Set in Macao during the waning days of Portuguese rule, Exiled is a crepuscular paean to male group loyalty and rueful joie de vivre, as precipitated by the attempt of a Triad affiliate named Wo (Nick Cheung) to retire from the bloody fray. The movie opens with a fabulous set-piece on a quiet street in sleepy Macao. Two teams of hit men—played by four hoodlums from The Mission, including the saturnine Anthony Wong from the To-sian Infernal Affairs movies—visit Wo's Mediterranean-style home.

The furnishings have yet to arrive, but Wo's wife (Josie Ho) and their infant child provide essential baggage. For 15 minutes, To plays with conventions lifted from spaghetti westerns as the rival plug-uglies make extended eye contact, the tension underscored by twangy guitar reverb and ratcheted in escalating close-ups. Cigar ashes get flicked in slo-motion; the gunmen are strategically deployed around the wide screen. It's unclear who wants what, but everyone prepares for a three-way shoot-out within the confines of Wo's living room, even as a comic little police officer wrings his hands in the street outside. (The cop's whining about his desire to retire and hope for a "peaceful transition" not only mocks Wo but the political mood of the period.)
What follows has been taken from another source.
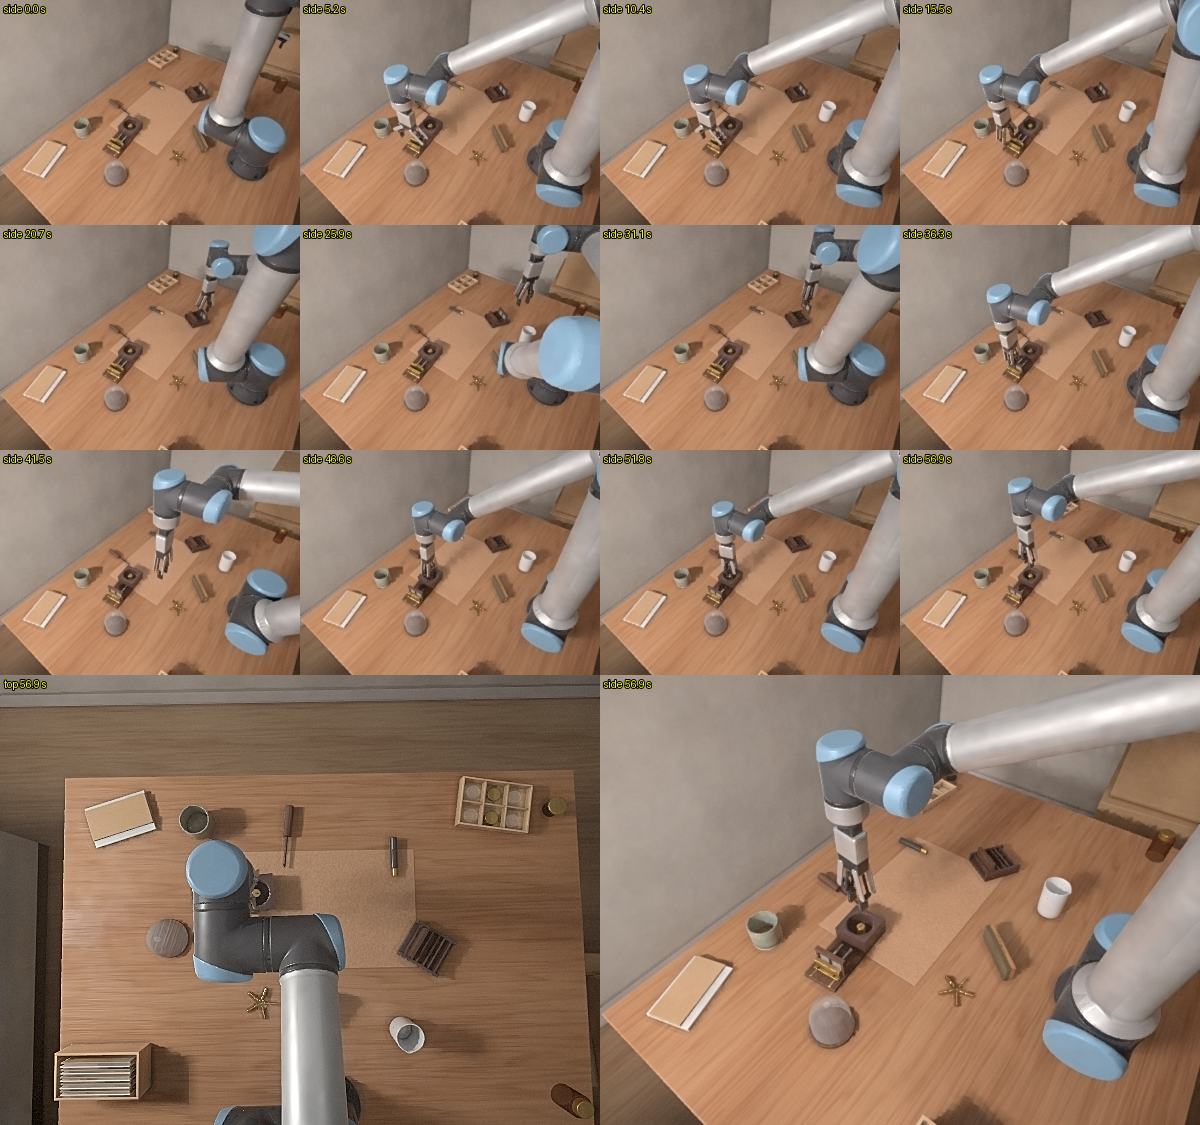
The situation, a classic Mexican stand-off, is resolved in characteristically ambiguous fashion. After a lively exercise in gunfight choreography, replete with overhead angles and smoking wounds—was To the first HK director to recognize the narrative value of the bulletproof vest?—it's revealed that the four hit men and Wo are all childhood friends, as well as erstwhile comrades in arms. At Mrs. Wo's urging, they help the family to complete their move and sit down for a meal, slurping in silence until the presence of a spent bullet in someone's tea brings down the house.
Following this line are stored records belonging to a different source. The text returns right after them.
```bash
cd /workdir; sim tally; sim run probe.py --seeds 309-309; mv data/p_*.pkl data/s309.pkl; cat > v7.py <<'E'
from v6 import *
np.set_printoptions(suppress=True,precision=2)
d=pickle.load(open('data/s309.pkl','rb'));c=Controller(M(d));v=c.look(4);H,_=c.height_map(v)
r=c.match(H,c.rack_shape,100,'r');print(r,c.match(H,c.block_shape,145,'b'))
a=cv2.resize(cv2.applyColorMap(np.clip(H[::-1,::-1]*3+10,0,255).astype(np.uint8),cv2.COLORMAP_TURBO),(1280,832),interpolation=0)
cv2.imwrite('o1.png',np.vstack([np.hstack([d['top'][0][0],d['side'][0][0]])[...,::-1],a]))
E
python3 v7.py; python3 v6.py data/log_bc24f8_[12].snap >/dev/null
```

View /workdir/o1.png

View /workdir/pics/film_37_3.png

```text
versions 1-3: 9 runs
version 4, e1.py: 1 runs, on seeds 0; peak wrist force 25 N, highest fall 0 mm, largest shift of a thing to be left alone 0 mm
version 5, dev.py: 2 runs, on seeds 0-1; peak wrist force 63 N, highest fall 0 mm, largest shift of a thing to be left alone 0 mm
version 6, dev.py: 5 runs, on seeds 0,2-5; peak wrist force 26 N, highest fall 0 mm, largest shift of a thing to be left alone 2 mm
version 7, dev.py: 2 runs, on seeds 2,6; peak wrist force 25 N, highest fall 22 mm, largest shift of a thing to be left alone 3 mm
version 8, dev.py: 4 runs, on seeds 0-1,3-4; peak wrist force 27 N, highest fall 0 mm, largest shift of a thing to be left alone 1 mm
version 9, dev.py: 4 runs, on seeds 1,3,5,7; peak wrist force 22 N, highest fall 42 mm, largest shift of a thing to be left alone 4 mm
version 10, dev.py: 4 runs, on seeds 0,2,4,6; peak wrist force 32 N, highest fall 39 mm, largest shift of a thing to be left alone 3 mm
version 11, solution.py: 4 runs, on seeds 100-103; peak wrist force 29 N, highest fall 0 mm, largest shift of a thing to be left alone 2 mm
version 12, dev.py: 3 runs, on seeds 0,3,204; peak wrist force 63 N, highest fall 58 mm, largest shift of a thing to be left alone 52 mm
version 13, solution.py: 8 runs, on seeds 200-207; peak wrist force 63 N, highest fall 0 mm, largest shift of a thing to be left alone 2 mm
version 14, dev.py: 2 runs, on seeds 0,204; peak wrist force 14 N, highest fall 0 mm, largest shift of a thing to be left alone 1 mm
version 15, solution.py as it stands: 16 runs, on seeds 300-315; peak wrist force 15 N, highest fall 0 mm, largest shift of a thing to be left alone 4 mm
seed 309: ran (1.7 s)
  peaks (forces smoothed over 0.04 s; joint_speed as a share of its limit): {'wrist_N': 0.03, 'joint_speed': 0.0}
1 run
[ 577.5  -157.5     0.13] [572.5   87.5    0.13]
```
Following Exiled's plot development requires a certain amount of concentration (although not as much as is needed for To's two more turgid Election films or his 2003 PTU, a formalist romp predicated on the late-night convergence of three separate police units and several criminal gangs). Reunited—at least in the short run—Wo and his buddies drop in on Macao's criminal booking agency, a sleazy hotel where they hope to pick up some lucrative assignments. In a typical To touch, a bored hooker adds to the human comedy, idly standing on a balcony where she can watch the action, also hopeful for a client.

This inscribed "onlooker" perspec-tive serves to distance the action and accentuates the ironic aspect to To's shooting-gallery construction. In a way, his movies seem to be about setting up their various set-ups. Thus, this newly reconstituted gang opts for the most cinematic assignment, staking out a bizarrely empty restaurant wherein to assassinate the fearsome Boss Fay. But were they themselves set up? This elaborate restaurant shoot-out segues into the movie's most extravagant and visceral sequence, set in a clandestine medical clinic where the various factions come crawling in for emergency care. (Apparently this is the only such operation in Macao.)

Staged amid rolling gurneys, billowing curtains, and brutally plucked IV tubes, this sequence might well have been the climax. Exiled, however, continues its journey past the end of the night; the surviving principals exile themselves, taking a surprise switchback out of the city to Buddha Mountain, a mythological landscape administered by stone-faced cops who sport red berets and dangling cigarettes. By Hong Kong standards, To's policiers have been fairly down-to-earth, but Exiled—which begins with a tribute to Sergio Leone and ends by acknowledging Sam Peckinpah—exists solely in the world of the movies.